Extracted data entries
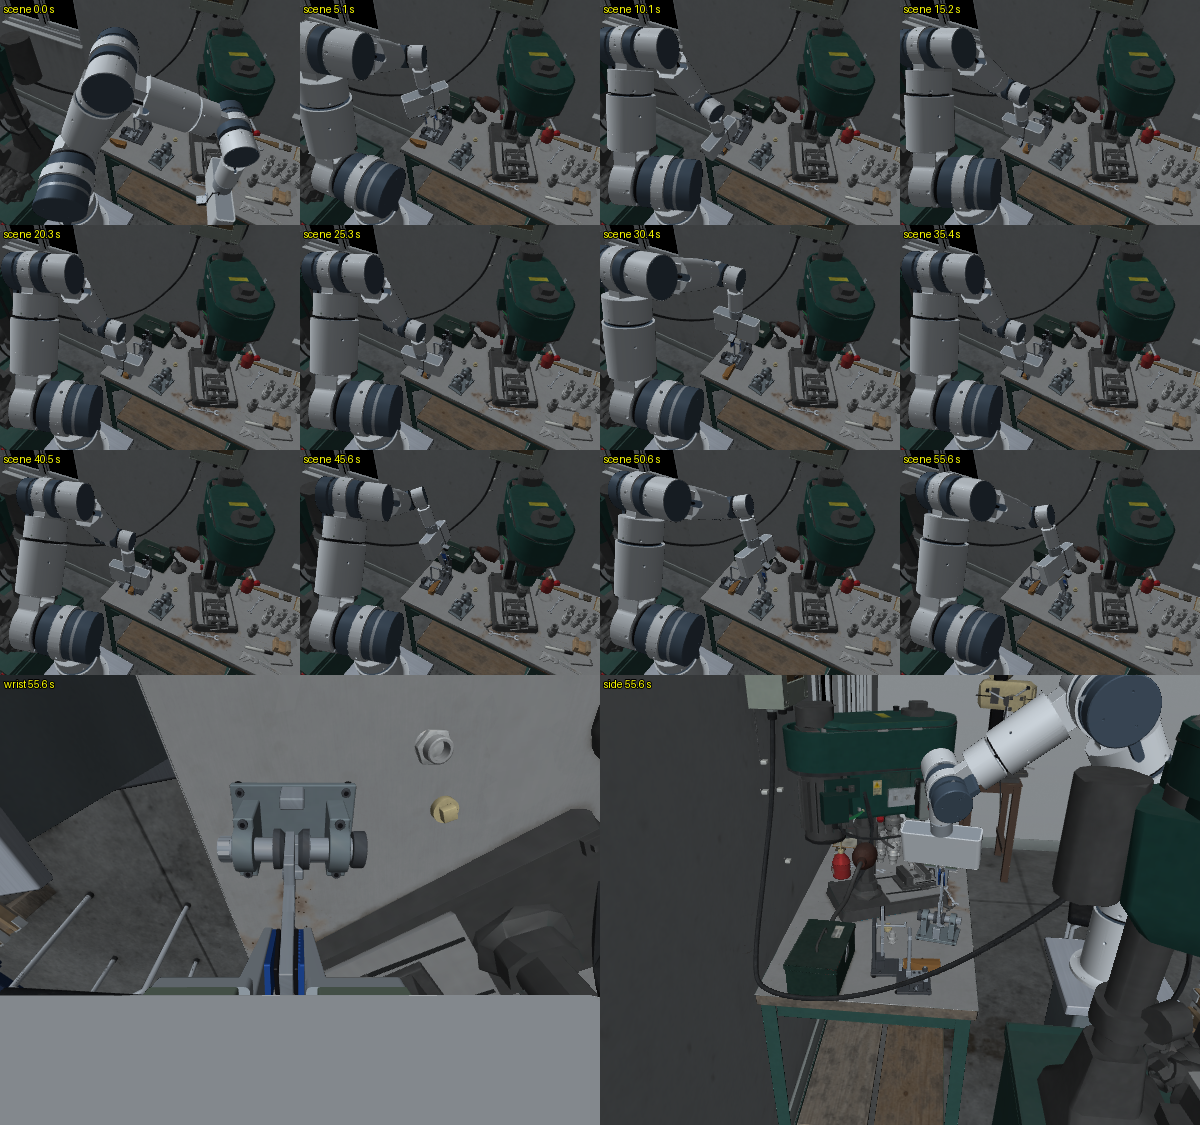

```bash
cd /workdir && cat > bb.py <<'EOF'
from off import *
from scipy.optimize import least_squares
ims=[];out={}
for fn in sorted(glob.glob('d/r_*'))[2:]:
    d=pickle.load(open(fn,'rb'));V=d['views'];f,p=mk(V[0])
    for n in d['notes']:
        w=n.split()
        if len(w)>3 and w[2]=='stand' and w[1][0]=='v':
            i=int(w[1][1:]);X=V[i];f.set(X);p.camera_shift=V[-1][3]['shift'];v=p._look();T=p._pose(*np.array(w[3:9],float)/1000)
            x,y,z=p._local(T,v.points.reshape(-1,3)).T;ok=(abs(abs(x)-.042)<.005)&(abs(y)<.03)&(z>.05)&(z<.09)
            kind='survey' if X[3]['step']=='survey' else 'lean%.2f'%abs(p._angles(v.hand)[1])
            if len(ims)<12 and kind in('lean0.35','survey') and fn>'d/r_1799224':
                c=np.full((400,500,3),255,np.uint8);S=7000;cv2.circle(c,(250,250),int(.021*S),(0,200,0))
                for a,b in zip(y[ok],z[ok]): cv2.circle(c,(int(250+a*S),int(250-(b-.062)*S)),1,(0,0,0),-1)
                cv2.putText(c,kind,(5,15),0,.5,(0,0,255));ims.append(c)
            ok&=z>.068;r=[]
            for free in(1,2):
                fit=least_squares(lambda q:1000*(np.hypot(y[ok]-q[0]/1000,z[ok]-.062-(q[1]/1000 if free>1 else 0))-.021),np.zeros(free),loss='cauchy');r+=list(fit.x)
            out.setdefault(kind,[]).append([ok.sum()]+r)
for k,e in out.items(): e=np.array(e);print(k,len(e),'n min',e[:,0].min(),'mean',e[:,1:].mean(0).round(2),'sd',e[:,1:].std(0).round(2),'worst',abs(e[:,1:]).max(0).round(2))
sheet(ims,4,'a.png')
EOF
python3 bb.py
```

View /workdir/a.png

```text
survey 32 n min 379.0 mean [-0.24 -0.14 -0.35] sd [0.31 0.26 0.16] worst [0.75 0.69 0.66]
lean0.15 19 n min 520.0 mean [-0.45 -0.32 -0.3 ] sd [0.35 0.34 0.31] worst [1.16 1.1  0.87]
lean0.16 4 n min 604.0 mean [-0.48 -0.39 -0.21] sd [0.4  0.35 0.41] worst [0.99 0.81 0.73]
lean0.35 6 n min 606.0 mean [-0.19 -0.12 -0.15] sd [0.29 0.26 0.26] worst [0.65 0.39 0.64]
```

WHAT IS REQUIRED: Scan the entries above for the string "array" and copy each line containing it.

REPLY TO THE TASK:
            i=int(w[1][1:]);X=V[i];f.set(X);p.camera_shift=V[-1][3]['shift'];v=p._look();T=p._pose(*np.array(w[3:9],float)/1000)
for k,e in out.items(): e=np.array(e);print(k,len(e),'n min',e[:,0].min(),'mean',e[:,1:].mean(0).round(2),'sd',e[:,1:].std(0).round(2),'worst',abs(e[:,1:]).max(0).round(2))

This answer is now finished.